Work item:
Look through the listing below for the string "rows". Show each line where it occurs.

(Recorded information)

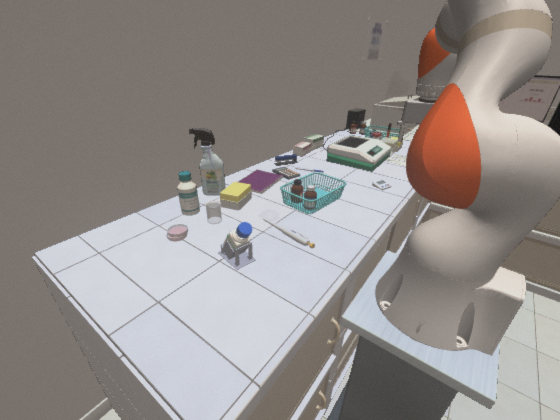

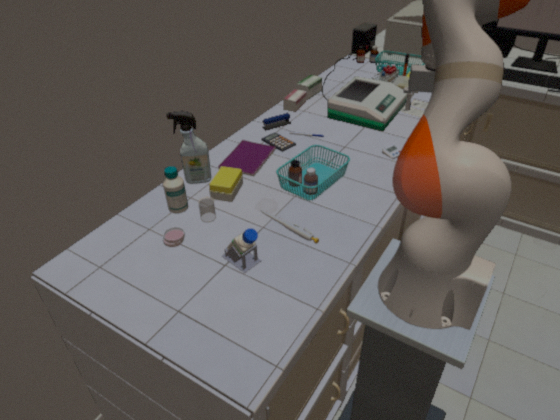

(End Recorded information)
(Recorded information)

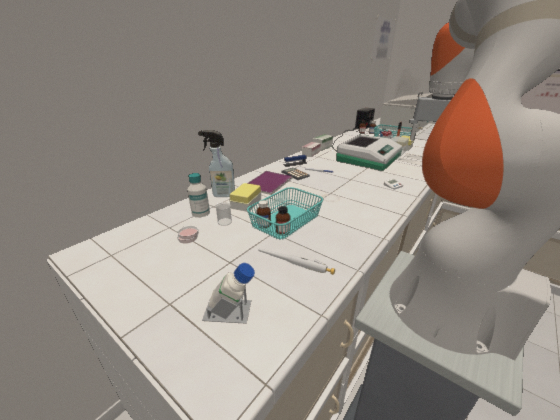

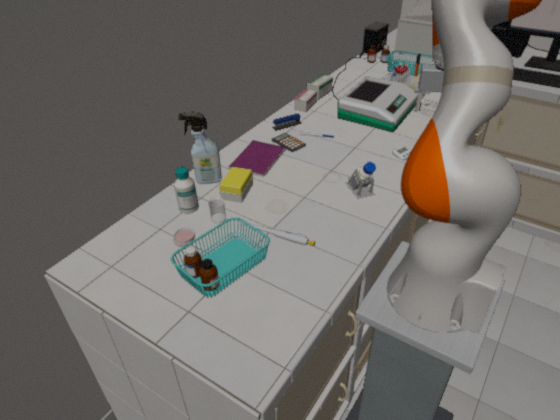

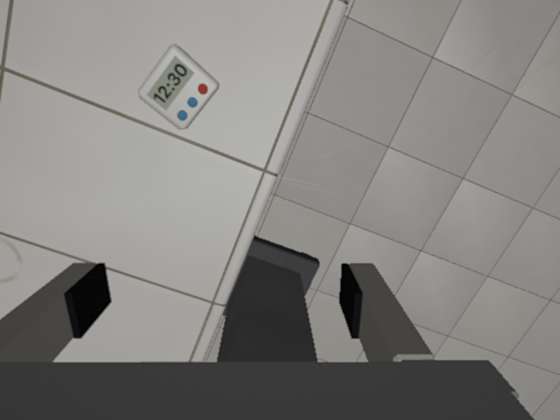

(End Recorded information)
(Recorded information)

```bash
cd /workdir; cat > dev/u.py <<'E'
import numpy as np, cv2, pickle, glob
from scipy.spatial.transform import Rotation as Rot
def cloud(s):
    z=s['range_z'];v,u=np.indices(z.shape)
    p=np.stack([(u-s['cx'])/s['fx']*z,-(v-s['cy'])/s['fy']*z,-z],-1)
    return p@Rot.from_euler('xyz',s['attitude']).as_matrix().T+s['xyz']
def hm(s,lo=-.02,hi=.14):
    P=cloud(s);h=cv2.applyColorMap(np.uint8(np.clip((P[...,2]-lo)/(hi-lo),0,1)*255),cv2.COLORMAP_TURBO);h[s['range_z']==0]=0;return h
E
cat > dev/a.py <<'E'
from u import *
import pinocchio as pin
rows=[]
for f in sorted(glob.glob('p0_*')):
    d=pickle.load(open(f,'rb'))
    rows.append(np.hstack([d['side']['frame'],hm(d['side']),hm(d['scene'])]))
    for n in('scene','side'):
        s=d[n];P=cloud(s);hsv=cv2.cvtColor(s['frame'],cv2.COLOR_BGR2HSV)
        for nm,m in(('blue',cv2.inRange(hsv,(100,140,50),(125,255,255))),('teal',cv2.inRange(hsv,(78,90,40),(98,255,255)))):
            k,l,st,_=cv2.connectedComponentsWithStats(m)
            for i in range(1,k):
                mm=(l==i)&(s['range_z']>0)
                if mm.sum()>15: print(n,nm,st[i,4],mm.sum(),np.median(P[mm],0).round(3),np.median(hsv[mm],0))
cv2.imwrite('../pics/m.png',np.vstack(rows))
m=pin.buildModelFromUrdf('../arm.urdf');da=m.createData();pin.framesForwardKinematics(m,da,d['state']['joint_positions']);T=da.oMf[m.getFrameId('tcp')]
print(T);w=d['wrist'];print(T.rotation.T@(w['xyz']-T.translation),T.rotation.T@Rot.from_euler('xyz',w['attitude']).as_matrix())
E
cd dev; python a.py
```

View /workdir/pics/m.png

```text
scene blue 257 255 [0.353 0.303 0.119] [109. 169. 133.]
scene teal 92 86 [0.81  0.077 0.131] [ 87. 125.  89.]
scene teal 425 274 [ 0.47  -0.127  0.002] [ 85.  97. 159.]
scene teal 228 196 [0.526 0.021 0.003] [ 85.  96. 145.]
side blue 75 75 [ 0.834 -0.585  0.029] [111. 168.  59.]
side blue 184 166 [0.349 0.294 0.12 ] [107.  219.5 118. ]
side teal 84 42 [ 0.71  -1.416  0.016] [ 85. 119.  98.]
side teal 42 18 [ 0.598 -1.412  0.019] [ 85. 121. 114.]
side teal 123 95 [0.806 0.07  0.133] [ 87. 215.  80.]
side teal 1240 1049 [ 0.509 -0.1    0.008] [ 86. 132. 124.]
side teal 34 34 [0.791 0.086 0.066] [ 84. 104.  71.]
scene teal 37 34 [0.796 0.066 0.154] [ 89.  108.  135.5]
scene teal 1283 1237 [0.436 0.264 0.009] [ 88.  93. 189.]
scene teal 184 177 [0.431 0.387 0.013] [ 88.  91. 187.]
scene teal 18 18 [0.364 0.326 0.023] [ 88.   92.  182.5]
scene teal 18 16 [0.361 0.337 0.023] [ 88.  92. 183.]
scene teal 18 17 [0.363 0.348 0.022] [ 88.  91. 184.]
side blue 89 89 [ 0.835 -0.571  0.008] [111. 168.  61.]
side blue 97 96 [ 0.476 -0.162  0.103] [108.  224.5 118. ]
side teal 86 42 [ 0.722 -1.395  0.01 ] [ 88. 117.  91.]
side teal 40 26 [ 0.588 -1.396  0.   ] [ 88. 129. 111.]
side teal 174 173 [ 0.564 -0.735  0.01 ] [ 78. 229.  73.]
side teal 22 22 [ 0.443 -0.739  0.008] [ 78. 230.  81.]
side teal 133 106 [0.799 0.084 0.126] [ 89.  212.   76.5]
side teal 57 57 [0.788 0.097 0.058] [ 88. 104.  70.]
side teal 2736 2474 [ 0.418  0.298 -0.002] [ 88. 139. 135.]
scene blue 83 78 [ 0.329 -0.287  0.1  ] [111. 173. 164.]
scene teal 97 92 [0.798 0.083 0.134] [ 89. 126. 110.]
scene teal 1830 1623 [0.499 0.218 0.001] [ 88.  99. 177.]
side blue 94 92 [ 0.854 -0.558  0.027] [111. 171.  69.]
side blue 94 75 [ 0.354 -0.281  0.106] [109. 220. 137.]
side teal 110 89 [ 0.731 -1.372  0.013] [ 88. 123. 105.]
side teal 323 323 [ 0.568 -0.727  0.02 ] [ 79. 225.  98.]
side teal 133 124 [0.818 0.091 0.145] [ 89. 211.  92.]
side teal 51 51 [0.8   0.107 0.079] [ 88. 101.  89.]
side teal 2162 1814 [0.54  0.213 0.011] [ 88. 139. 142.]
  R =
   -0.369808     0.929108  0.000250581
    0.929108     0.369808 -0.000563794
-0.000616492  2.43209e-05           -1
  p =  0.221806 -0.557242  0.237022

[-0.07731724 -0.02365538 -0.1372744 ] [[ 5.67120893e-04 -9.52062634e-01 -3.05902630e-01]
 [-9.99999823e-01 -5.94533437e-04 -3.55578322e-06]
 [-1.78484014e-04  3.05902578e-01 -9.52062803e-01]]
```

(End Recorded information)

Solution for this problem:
rows=[]
    rows.append(np.hstack([d['side']['frame'],hm(d['side']),hm(d['scene'])]))
cv2.imwrite('../pics/m.png',np.vstack(rows))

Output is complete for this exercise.